The private sector is already busy providing such offerings, from rapidly updated and competitive educational software offerings to web-based libraries to broadband rollout. Americans can avail themselves of such materials and services all the better if Congress returns the proceeds of spectrum auctions to taxpayers and lets families “DO IT” themselves. While the release of the Markey bill and the Digital Promise initiative garner today’s attention, this effort is part of a much larger agenda shared by a variety of groups and individuals who are seeking to advance an overtly collectivist agenda for cyberspace and the electromagnetic spectrum. Their lingo consists of catchy phrases like “public spaces on the Net,” a “spectrum commons,” and “shared public assets,” but in the end, it’s just more socialist snake oil that rejects free markets and consumer choice.

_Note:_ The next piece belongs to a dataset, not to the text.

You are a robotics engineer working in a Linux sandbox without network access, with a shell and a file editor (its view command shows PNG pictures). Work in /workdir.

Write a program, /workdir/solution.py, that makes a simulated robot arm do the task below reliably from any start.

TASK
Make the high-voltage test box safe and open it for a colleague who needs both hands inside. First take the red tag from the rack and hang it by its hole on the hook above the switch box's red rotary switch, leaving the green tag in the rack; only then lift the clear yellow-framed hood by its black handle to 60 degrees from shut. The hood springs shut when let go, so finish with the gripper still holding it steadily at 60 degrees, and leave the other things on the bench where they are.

Recent conferences at the New America Foundation featured a host of panelists articulating even more ideas on establishing an “information commons,” as if such a thing is automatically or inherently superior to an information marketplace, consisting of the proprietary information sources that already exist. The public spaces or information commons movement draws energy from the flawed premise that capitalism and freedom are inimical to civil society and the diffusion of ideas, and that something else-something governmental-is required if we’re all to be enlightened (somewhat left-leaning?) citizens. Yet a marketplace is a prerequisite for freedom and tolerance in ideas, not something that must be countered by a new PBS for the Net. America established a First Amendment precisely because governments can threaten these values. Markets, not auction revenues funneled to pet political projects, will be the source of tomorrow’s significant and useful “public” information. The “public spaces” movement’s enshrinement of a political rather than civil view of the foundation of a genuine “information commons” is misguided.
In the end, the Digital Promise DO IT proposal will simply deteriorate into regulatory transfers and the funding of “approved” information or information nobody wants. (If people want it, government need not fund it through coercion). Our heritage of freedom of speech has given us “public spaces”-movies, bookstores, websites, archives, civic programming-not just worthy of the name, but that people want to pay for. We don’t need a Ministry of Cyber Culture to decide these things for us.